La Guardia di Finanza ha avviato qualche giorno fa una indagine, il “Progetto Magistri”, che al momento ha toccato le facoltà di Architettura e Ingegneria, ma che sarà presto estesa anche a Giurisprudenza, Economia e Commercio, Medicina. Sono 17 le regioni coinvolte: Abruzzo, Basilicata, Campania, Calabria, Emilia-Romagna, Friuli-Venezia Giulia, Liguria, Lombardia, Marche, Piemonte, Puglia, Sardegna, Sicilia, Toscana, Umbria e Veneto. In particolare in Lombardia le indagini si sono concentrate sul Politecnico di Milano ma anche nelle facoltà di Bergamo, Brescia e Pavia.

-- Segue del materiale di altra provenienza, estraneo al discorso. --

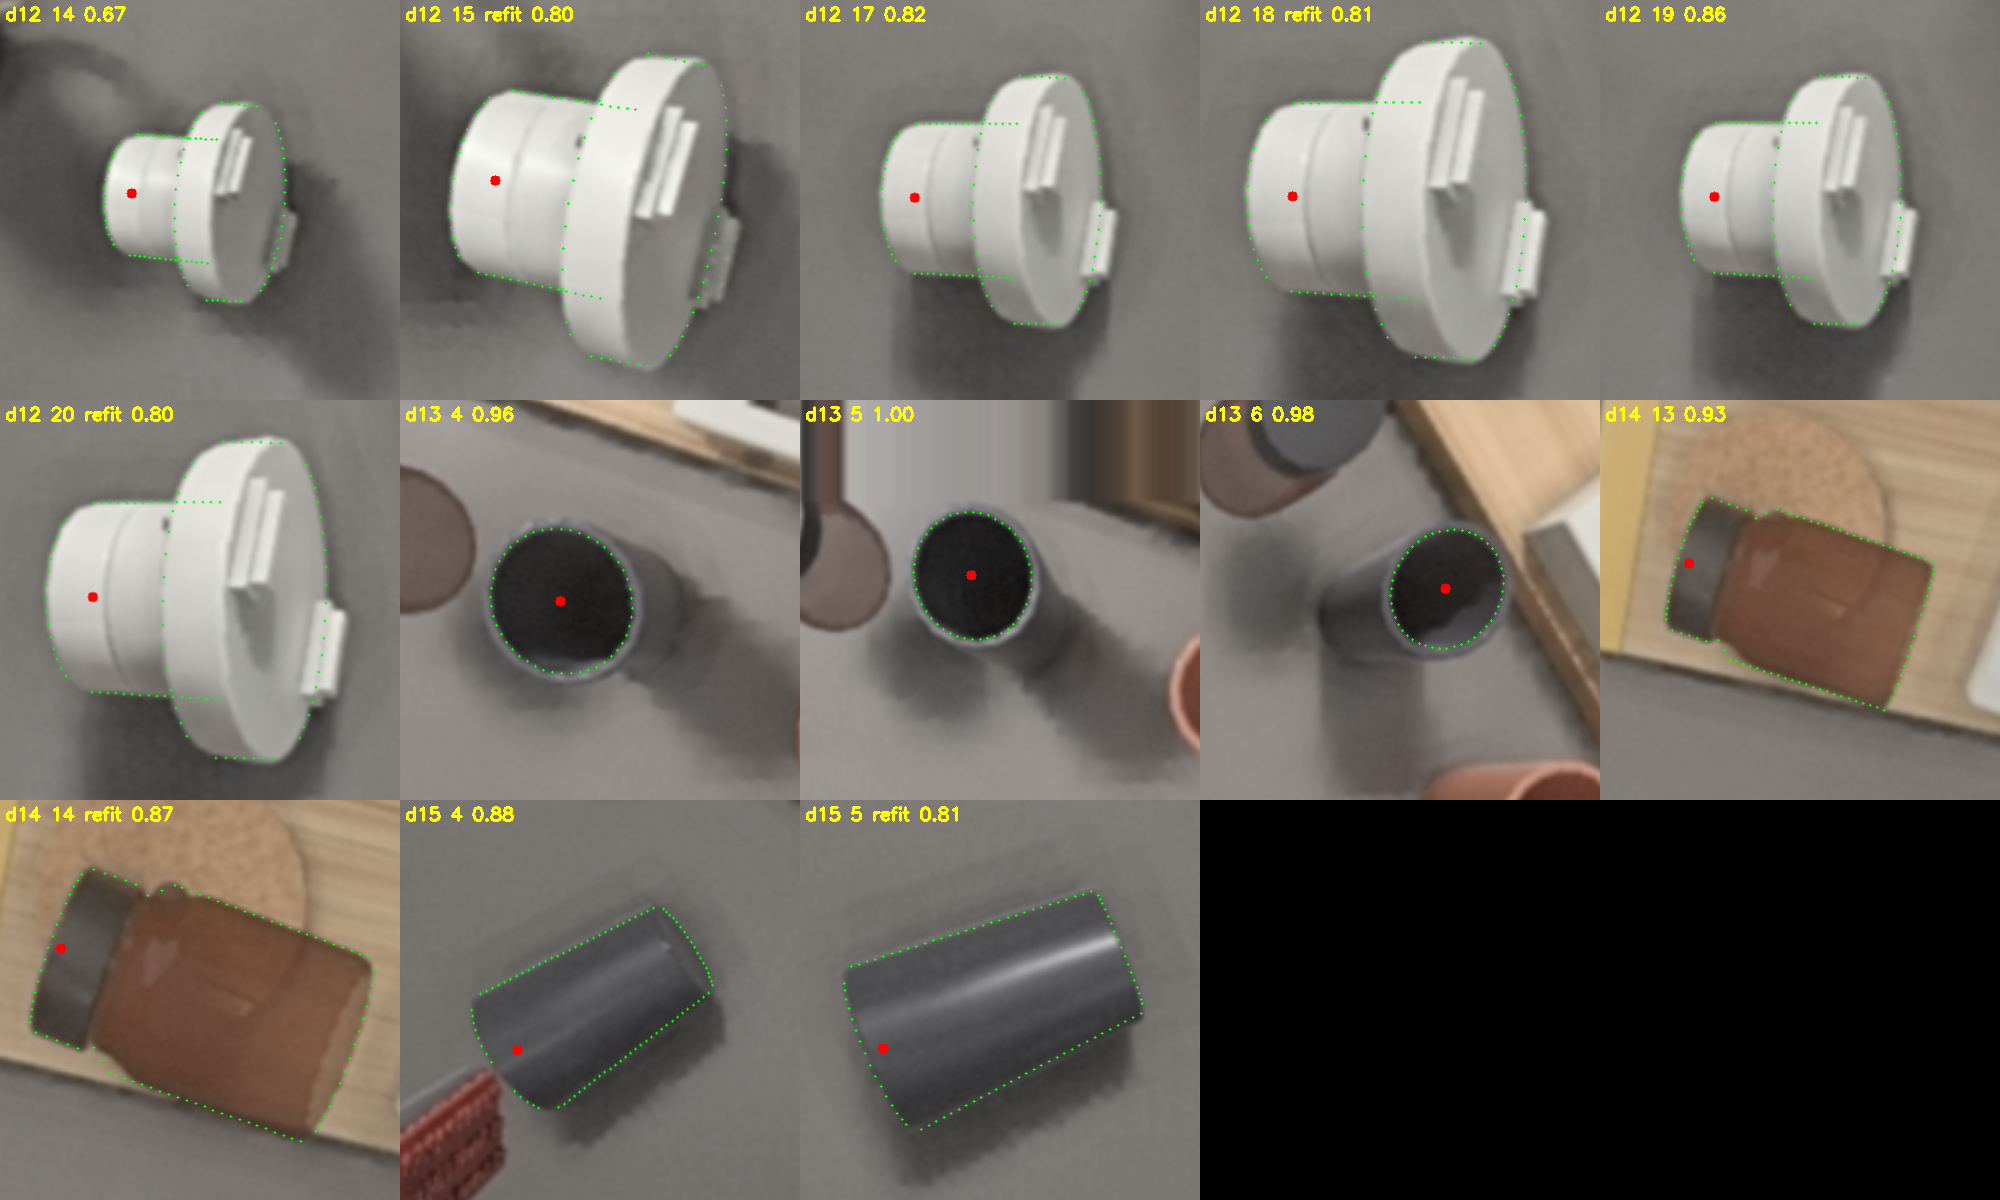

Sotto accusa i professori universitari che svolgono anche l’attività professionale privata. Una incompatibilità decisa dalla riforma Gelmini, secondo la quale per esercitare una seconda professione, il professore universitario deve optare per il “tempo definito”, una sorta di part-time, con conseguente abbassamento dello stipendio. Chi decide di proseguire per il tempo pieno può svolgere solo attività non incompatibili, come svolgere convegni o scrivere libri. Le irregolarità sono 172 per un danno di 42 milioni di euro. Il fenomeno strettamente collegato ai doppi lavori è quello dell’assenteismo dei docenti in aula: la legge prevede che siano in ateneo per almeno 250 ore annuali, ore che servirebbero per i colloqui con gli studenti. Nei casi indagati i docenti erano praticamente sempre assenti perché impegnati nei loro studi privati.

Una vera e propria truffa dunque, che colpisce indistintamente Nord e Sud.